CBT launched in April 1949 on 1350 kHz after the Broadcasting Corporation of Newfoundland, the pre-Confederation public broadcaster, was absorbed by the CBC when Newfoundland joined Canada. The frequency was changed to 990 kHz in 1956, and then to 540 kHz in 1963 (with 990 being reassigned to CBY in Corner Brook).

On 540 kHz, CBT transmitted with 10,000 watts using a non-directional antenna.
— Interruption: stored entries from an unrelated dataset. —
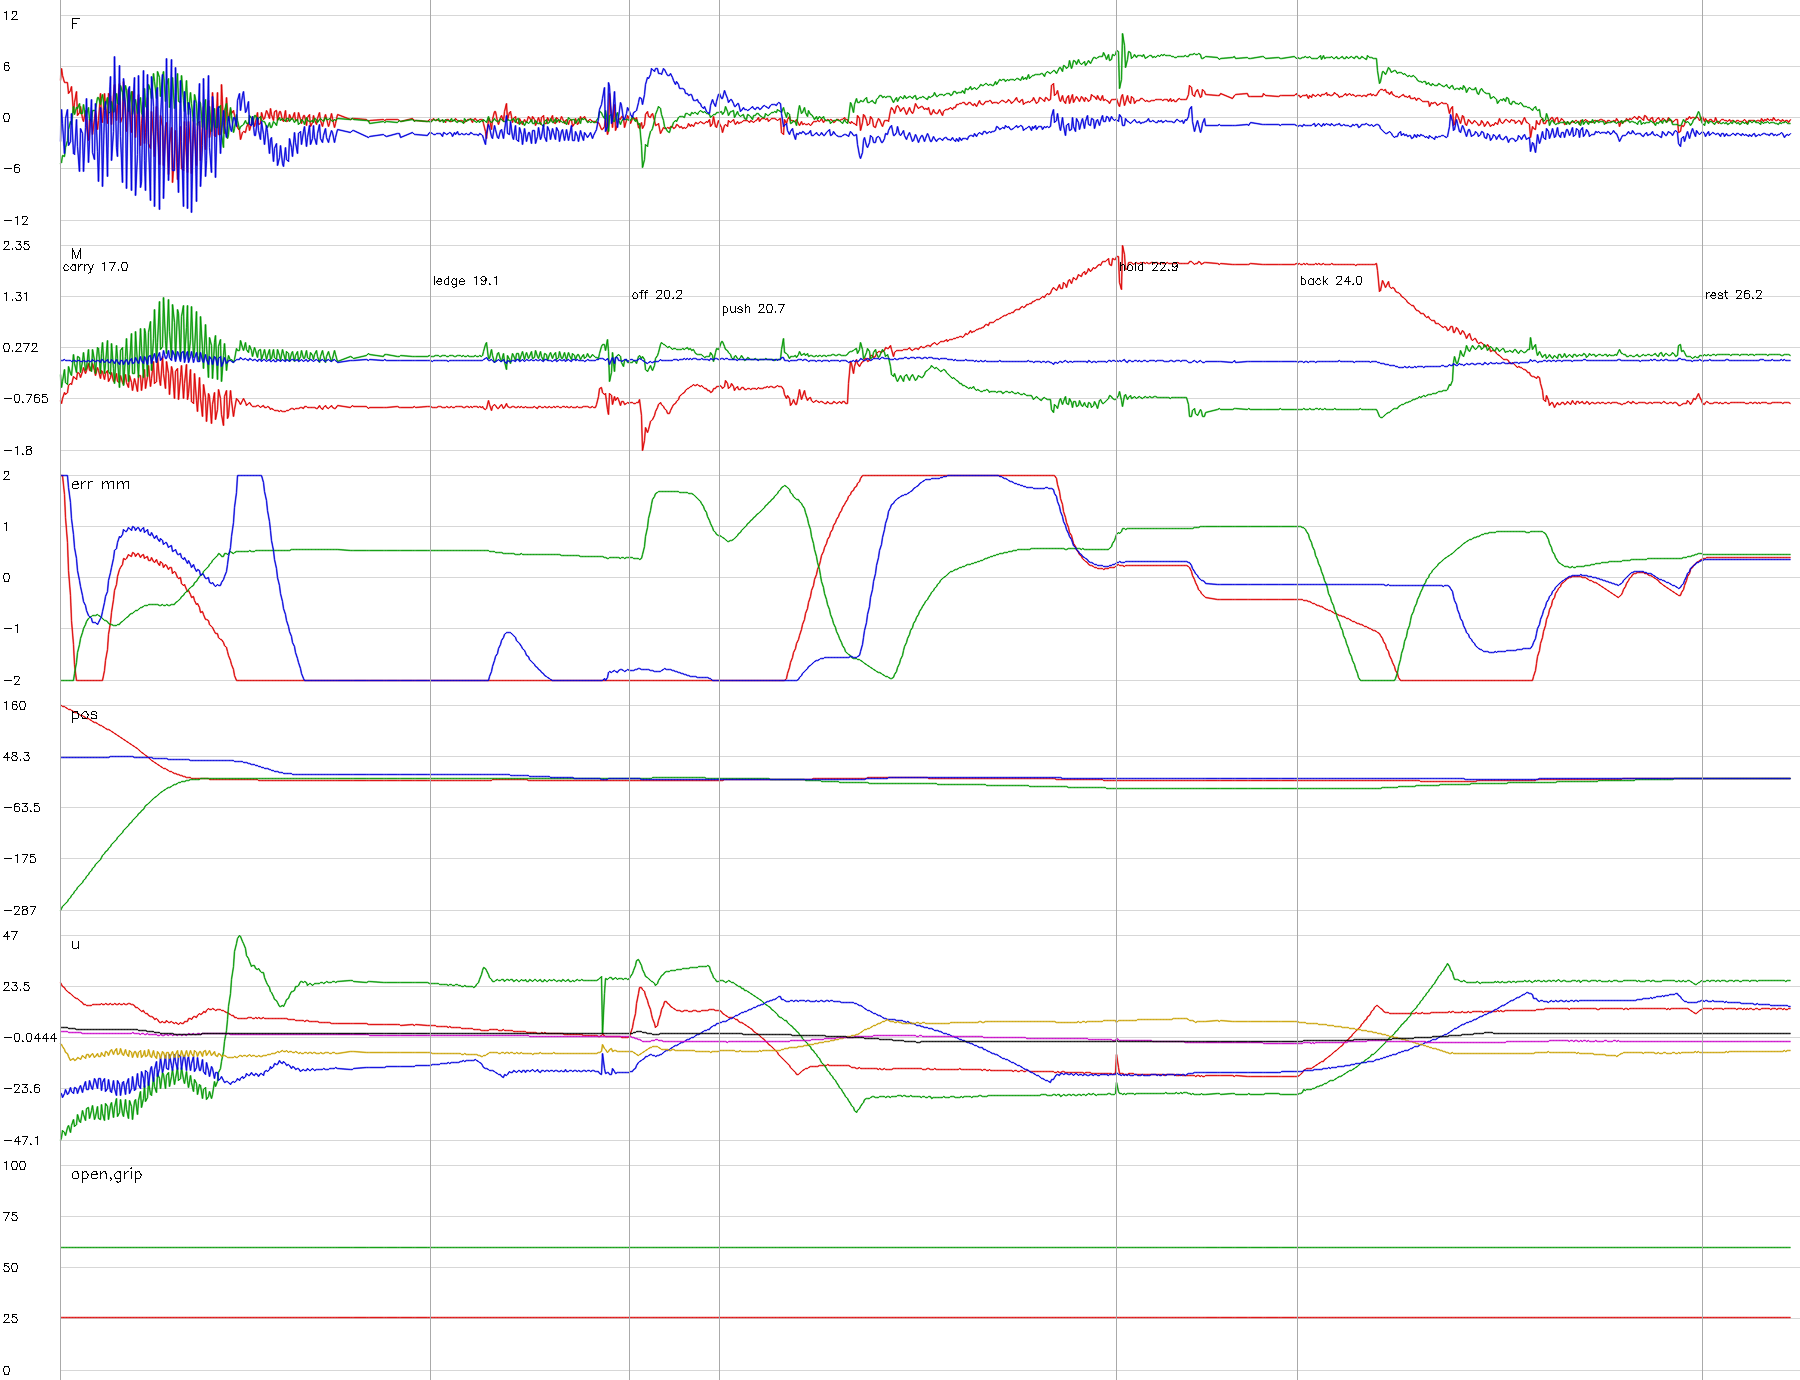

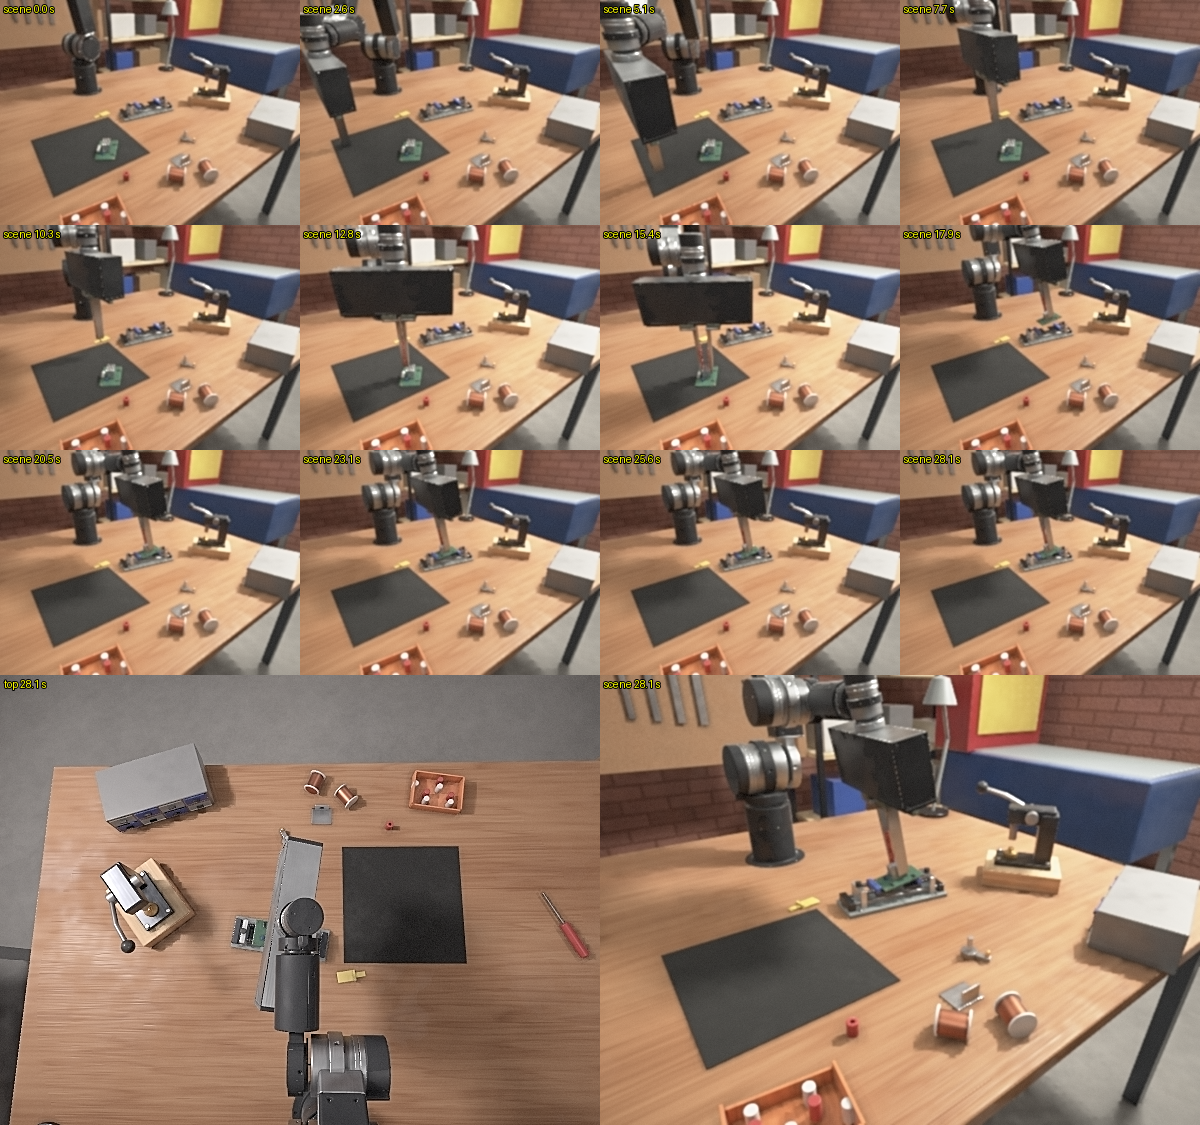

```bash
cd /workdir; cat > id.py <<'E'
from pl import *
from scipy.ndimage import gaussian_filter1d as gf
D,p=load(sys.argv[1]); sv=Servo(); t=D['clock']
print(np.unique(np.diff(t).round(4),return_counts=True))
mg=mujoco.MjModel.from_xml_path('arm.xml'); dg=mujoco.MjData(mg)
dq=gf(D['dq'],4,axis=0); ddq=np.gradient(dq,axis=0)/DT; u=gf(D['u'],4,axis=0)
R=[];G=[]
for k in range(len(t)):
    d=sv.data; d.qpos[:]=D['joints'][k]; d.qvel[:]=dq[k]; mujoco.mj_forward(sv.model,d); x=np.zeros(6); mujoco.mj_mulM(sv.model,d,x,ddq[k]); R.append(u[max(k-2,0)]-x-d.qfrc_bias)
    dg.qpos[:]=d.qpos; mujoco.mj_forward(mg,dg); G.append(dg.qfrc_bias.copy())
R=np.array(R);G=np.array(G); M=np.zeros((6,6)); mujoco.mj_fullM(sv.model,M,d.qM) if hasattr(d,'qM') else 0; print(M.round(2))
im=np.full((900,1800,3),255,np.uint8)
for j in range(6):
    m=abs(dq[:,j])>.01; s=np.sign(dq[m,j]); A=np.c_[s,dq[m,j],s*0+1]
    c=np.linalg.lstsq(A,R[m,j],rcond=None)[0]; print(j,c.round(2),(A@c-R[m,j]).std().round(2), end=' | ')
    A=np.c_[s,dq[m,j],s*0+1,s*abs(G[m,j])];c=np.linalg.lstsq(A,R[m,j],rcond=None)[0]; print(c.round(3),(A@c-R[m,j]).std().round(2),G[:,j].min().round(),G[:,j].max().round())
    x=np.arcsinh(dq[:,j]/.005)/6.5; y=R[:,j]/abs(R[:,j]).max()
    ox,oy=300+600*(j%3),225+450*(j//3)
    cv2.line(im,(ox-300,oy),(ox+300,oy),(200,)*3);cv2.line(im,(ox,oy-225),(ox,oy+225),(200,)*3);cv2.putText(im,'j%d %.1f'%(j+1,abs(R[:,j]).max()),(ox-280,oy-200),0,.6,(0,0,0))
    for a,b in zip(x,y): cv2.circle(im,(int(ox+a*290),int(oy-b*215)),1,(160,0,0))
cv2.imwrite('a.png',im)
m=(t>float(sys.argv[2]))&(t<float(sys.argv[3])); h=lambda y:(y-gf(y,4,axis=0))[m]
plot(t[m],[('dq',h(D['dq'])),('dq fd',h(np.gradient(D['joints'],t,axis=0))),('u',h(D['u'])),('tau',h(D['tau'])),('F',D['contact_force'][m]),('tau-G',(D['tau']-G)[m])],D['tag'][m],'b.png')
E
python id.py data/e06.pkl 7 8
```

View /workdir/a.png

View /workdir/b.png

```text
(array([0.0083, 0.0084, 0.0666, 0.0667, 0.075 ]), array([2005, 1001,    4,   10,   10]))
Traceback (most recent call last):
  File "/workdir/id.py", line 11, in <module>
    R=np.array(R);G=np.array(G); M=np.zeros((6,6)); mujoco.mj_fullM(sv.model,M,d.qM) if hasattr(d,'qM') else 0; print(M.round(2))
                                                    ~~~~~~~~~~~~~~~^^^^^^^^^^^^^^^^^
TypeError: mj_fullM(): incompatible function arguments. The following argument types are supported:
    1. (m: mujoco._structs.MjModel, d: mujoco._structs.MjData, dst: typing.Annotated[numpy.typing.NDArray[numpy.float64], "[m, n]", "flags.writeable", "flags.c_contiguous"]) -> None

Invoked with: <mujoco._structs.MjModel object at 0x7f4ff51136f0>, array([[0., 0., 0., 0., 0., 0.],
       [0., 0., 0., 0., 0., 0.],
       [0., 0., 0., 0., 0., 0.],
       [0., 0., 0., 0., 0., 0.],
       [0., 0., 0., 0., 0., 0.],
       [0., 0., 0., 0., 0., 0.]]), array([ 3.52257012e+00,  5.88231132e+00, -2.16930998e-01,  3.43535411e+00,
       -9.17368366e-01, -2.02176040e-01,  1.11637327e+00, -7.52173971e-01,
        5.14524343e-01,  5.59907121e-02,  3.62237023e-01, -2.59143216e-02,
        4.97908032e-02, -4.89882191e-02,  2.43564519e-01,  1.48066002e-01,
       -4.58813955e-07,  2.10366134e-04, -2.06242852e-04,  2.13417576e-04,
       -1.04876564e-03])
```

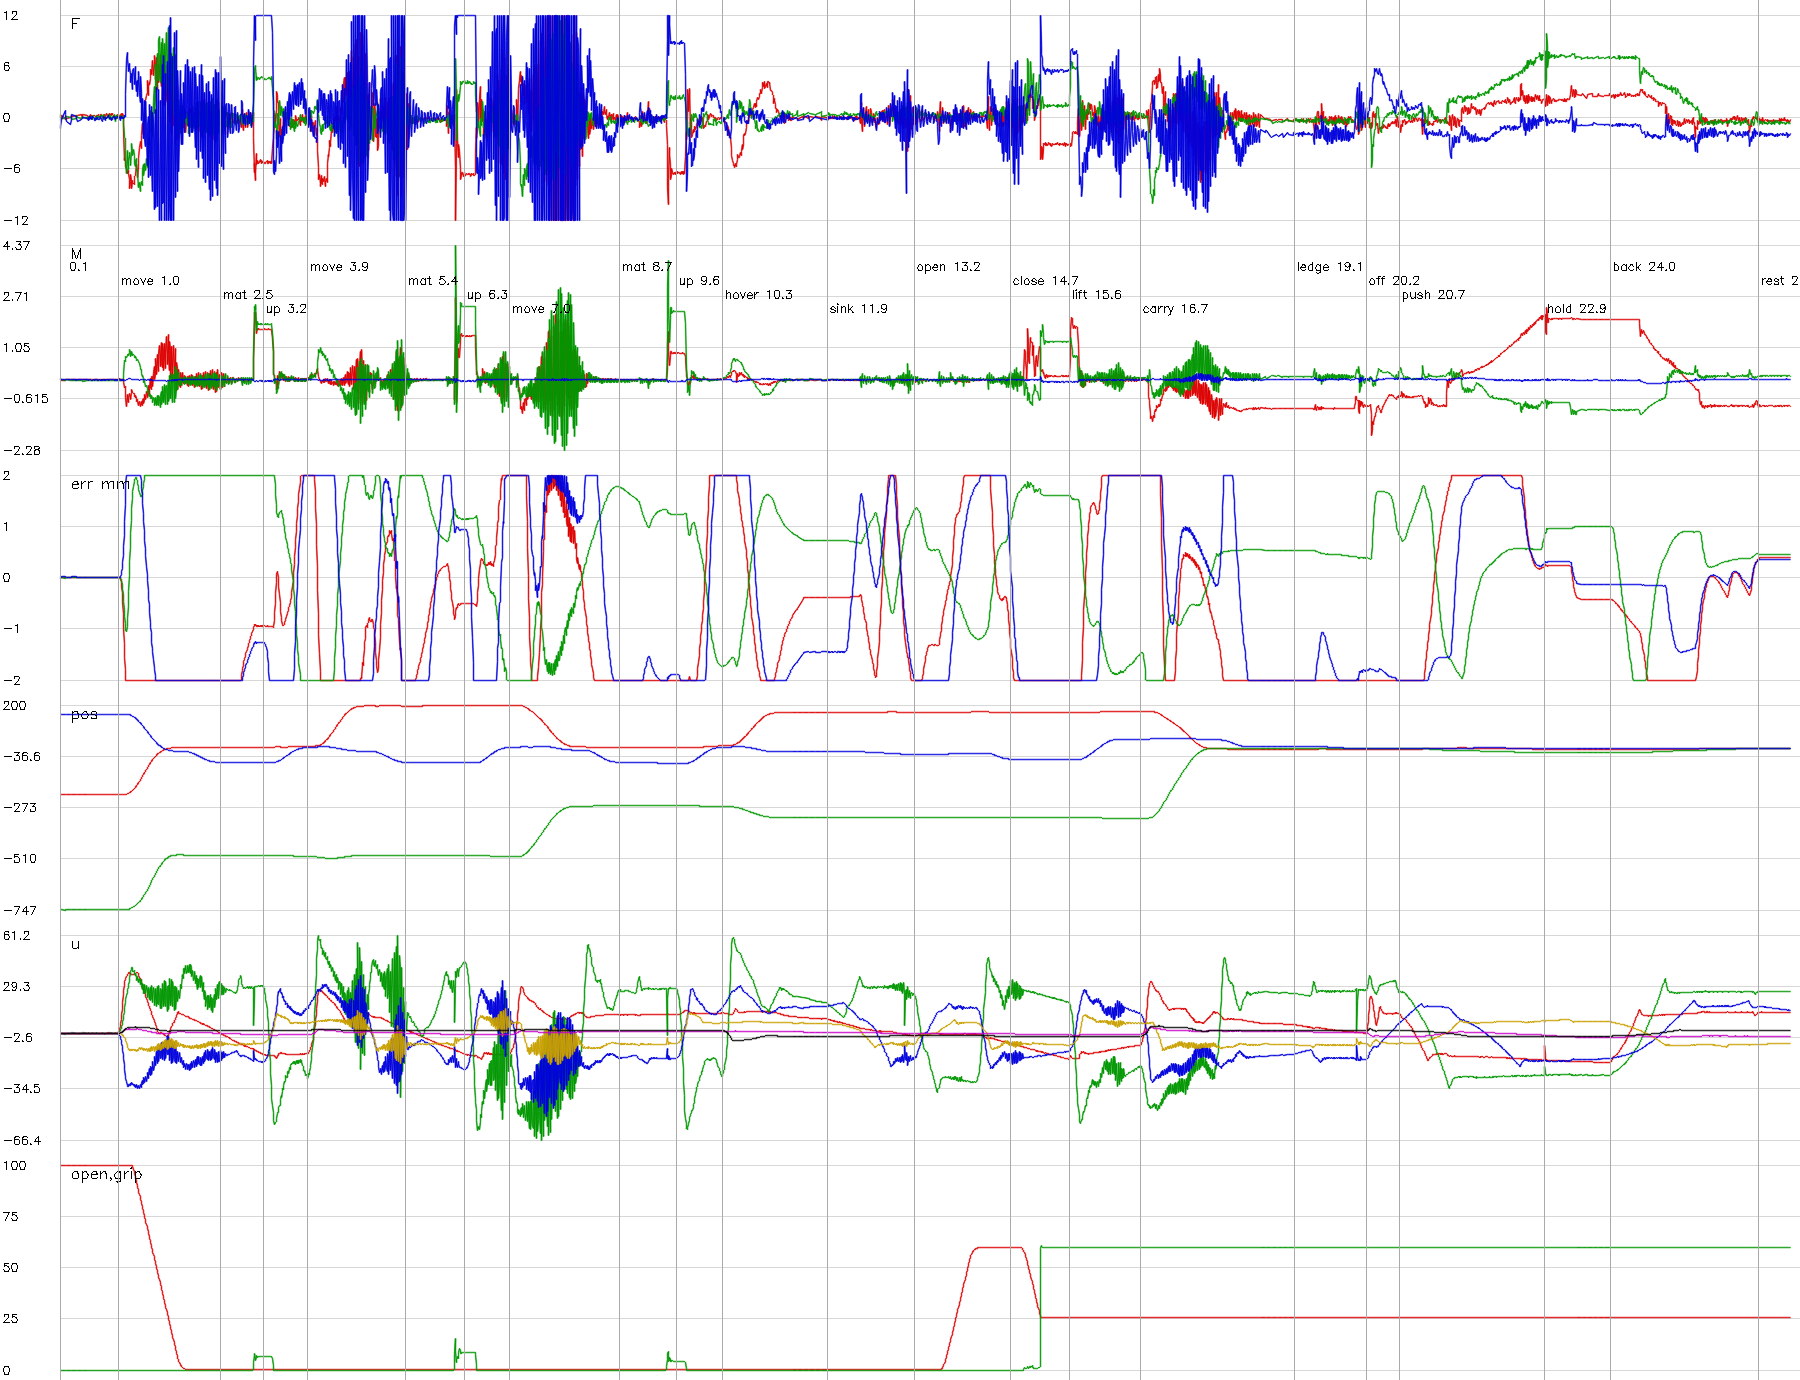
It was a Class A station broadcasting on a Canadian and Mexican clear channel frequency from a transmitter on Crawley Avenue in Grand Falls-Windsor. Because it was at the bottom of the AM dial and on a clear channel frequency, CBT's signal could be heard over much of Central Newfoundland by day. At night, with a good radio, it covered most of Eastern North America.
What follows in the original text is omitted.